Bizi Sunay’a mahkûm eden “siyaset alışkanlığı”, meşruiyetini (!) Mareşal Fevzi Çakmak’ın masasına bırakılan “tabanca”dan alıyordu. İsmet Paşa’yı denkleme dahil eden o tabanca 23 yıl sonra “halkın adayı” Ali Fuat Başgil’in şakağına dayanacak ve Cemal Gürsel Cumhurbaşkanı olarak Çankaya’ya çıkacaktır.

Ve Fahri Sabit Korutürk...

Müseccel cuntacı Faruk Gürler’i Cumhurbaşkanı seçtirmek isteyenlerin yol açtığı kaos yüzünden denkleme girdi, ilk “çatı adayı” olarak Çankaya’ya çıktı.

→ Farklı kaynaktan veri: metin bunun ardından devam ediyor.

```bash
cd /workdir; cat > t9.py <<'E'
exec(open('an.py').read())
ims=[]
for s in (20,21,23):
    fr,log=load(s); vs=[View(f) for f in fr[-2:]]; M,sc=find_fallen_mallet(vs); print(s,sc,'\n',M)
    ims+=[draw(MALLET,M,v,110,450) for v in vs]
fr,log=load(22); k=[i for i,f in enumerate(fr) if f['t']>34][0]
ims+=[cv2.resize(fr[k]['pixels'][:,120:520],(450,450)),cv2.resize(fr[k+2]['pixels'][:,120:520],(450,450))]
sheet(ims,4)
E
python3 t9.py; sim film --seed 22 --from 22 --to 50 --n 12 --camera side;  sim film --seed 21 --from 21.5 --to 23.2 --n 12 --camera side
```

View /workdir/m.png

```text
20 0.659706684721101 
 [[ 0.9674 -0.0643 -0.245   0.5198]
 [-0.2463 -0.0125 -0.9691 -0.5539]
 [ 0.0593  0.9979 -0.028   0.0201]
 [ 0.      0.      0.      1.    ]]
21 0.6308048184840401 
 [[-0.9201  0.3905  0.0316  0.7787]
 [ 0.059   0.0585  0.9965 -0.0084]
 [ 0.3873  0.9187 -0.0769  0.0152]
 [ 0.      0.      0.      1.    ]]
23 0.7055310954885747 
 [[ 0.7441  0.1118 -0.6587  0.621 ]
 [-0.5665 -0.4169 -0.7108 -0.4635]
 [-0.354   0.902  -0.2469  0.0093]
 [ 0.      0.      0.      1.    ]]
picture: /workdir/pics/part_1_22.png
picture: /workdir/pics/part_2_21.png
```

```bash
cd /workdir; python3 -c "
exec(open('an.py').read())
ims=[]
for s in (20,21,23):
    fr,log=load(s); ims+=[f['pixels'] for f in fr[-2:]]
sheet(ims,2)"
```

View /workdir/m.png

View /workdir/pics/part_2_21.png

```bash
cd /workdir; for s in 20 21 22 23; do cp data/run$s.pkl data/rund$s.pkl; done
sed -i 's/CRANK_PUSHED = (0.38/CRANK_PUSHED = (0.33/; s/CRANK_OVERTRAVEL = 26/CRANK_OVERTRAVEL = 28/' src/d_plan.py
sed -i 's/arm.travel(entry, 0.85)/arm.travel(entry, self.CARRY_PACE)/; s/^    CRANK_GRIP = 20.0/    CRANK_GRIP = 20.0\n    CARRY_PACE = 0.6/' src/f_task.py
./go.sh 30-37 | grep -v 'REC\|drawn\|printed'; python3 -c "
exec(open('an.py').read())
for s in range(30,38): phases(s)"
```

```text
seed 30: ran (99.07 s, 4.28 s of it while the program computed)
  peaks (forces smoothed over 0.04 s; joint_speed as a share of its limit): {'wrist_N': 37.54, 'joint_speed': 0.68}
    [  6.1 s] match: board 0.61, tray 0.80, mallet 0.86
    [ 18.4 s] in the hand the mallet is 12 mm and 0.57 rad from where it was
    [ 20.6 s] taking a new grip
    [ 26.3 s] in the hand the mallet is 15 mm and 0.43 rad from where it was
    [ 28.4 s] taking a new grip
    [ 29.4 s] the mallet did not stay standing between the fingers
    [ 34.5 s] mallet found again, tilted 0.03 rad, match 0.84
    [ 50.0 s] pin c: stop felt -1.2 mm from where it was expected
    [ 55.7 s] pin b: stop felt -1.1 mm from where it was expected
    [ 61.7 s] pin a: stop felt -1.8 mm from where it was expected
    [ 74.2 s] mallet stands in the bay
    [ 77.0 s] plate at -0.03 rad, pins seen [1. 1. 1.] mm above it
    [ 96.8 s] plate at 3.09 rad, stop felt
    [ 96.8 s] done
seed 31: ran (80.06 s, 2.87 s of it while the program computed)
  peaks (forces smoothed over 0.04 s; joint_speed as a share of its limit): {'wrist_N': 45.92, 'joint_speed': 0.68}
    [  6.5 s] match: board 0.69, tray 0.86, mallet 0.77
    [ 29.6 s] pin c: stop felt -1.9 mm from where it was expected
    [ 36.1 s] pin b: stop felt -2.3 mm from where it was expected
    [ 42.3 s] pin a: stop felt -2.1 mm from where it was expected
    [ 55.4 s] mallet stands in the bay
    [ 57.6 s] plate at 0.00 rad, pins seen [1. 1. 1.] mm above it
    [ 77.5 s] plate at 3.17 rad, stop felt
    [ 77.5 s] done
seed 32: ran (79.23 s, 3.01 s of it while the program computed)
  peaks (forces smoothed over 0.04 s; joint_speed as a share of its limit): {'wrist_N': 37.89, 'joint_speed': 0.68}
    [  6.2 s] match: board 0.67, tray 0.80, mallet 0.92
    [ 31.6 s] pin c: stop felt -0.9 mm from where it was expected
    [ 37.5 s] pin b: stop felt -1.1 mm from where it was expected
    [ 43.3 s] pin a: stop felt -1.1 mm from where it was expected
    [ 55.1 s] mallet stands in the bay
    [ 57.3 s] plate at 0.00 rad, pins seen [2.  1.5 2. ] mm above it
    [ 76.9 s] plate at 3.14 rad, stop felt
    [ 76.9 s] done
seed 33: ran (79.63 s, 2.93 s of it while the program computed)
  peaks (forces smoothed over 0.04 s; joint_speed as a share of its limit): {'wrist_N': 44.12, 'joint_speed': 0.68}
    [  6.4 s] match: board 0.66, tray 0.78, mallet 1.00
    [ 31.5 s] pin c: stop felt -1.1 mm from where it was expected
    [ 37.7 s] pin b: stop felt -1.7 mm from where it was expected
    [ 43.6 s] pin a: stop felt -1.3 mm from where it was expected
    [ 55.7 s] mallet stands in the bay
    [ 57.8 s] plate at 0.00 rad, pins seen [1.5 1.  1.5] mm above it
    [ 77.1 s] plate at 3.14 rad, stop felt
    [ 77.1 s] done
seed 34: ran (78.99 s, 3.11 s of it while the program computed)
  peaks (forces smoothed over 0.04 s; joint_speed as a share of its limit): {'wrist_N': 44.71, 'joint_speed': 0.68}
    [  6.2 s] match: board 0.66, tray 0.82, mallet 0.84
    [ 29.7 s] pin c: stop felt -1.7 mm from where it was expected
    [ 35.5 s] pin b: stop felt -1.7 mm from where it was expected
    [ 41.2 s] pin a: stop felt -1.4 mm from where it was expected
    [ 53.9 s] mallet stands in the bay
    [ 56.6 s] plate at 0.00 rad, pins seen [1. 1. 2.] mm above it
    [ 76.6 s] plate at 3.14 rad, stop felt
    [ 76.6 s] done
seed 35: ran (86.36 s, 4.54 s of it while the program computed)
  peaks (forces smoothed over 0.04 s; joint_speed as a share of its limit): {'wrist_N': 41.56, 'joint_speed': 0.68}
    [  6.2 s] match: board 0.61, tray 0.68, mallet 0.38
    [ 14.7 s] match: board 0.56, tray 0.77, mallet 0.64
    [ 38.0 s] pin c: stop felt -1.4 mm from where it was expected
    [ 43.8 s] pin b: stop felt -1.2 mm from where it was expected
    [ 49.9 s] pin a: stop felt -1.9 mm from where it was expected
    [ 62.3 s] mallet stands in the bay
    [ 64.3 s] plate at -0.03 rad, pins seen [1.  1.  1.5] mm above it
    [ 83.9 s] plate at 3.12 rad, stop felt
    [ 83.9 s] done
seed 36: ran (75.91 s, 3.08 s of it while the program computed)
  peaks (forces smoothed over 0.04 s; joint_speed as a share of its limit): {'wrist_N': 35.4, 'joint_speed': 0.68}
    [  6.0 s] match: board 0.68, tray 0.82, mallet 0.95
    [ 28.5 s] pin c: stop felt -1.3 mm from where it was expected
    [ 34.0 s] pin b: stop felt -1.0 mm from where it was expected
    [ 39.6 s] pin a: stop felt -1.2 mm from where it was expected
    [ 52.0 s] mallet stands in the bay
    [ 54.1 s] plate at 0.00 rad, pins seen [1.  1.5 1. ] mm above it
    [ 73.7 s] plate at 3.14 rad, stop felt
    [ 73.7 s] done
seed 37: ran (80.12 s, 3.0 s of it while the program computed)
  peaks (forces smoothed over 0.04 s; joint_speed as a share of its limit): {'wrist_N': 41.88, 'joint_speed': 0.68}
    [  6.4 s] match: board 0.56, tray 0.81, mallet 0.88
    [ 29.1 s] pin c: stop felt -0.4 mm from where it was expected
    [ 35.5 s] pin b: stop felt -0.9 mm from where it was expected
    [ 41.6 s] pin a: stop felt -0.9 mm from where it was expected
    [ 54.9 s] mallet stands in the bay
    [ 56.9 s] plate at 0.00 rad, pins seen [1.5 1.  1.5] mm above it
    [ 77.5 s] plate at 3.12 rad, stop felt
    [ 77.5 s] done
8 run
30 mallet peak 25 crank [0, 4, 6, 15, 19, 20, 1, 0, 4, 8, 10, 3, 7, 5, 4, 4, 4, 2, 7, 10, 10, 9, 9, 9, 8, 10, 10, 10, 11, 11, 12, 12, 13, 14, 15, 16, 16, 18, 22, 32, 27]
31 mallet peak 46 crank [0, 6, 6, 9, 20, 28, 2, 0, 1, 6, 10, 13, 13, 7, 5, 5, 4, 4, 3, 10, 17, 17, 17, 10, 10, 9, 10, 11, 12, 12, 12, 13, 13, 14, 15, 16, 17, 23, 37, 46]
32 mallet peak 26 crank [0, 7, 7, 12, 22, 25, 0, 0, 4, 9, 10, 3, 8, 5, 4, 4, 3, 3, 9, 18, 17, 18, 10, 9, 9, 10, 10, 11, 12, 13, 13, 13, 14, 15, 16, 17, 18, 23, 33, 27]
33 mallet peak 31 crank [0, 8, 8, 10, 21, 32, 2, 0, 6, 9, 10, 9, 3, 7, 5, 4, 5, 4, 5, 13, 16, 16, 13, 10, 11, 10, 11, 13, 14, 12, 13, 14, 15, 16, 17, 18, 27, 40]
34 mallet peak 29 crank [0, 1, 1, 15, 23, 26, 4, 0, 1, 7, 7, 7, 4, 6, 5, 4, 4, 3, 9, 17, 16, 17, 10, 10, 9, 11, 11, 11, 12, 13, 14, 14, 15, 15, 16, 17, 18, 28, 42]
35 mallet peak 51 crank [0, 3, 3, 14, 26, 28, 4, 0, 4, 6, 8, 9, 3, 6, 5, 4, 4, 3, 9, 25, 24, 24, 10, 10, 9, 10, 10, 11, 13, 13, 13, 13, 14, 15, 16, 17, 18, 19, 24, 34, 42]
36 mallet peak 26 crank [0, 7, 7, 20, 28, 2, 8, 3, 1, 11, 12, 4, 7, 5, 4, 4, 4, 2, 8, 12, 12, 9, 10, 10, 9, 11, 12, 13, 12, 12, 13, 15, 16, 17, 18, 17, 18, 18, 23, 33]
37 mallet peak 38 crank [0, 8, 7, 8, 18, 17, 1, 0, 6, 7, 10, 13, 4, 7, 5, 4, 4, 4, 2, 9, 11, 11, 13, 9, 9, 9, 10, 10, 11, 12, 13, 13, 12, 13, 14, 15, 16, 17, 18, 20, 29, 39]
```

Muhsin Batur Meclis üzerinden uçaklarını uçuracak, tank birlikleri alesta bekleyecek, çatık kaşlı generaller Mec
lis locasından kaş göz işareti yapacak, Faruk Gürler “aradan sıyrılıp” cumhurbaşkanı olacaktı.

Meclis, haysiyetli bir duruş sergiledi.

Bir nevi “çatı adayı” Fahri Sabit Korutürk’e yöneldi.

Fahri Sabit Korutaürk, 7 yıl boyunca Çankaya’yı halka kapattı. Bol heyet ağırladı. Bisiklete bindi. Konser dinledi. Resmi davet ve açılışlarda şöyle bir görünüp kayboldu. 12 Eylül yaklaştığında, darbecilere akıl verdi. “Müdahaleyi kışınyapmayın. Tanklarınız çamura saplanır. Bu tür şeyler ekseriyetle kuru mevsimde olur.”

Kenan Evren’in Cumhurbaşkanı olabilmesi için “demokratik normale” son verilmesi 650 bin kişinin işkenceden geçmesi, 177 kişinin “gözaltında” ölmesi, milyonlarca kişinin fişlenmesi gerekiyordu.

Süleyman Sami Demirel’in Cumhurbaşkanı olabilmesi için de, Turgut Özal’ın ölmesi yahut öldürülmesi gerekiyordu elbette.

Cumhurbaşkanı seçmeyi öğrendiniz...

Halk öğretti...

Saygı da öğreneceksiniz.

Meşru Cumhurbaşkanı genel kurula girdiğinde ayağa kalkmamak, Meclis Başkanı’na iç tüzük fırlatmak, yemin törenini boykot etmek, oturumlarda hır çıkarmak gibi terbiyesizliklerde bulunabilirsiniz. Bulunuyorsunuz...

Bunun “terbiyesizlik” olduğunu da öğreneceksiniz.

Halk öğretecek...

Nasıl ki bütün kalelerinizi ve arka bahçelerinizi elinizden aldı, kurduğunuz düzene son verdi...

İmtiyazlı şımarıklılığınıza da son verecek.

HAMİŞ: Kanal 24’deki programda yaptığım yanlışı iki saniye sonra yine kendim düzeltim: “Evet, Sezer 1999’da Cumhurbaşkanı değildi.” Nasıl yalancı oluyorum? Sonra da şunu ekledim: “Bütün ulusal felaketlerde Sezer Çankaya’nın kapılarını kapattı.” Kapatmadı mı? Cumartesi, pazar günleri tatil yapmadı mı? Siyasetçilerden köşe bucak kaçmadı mı?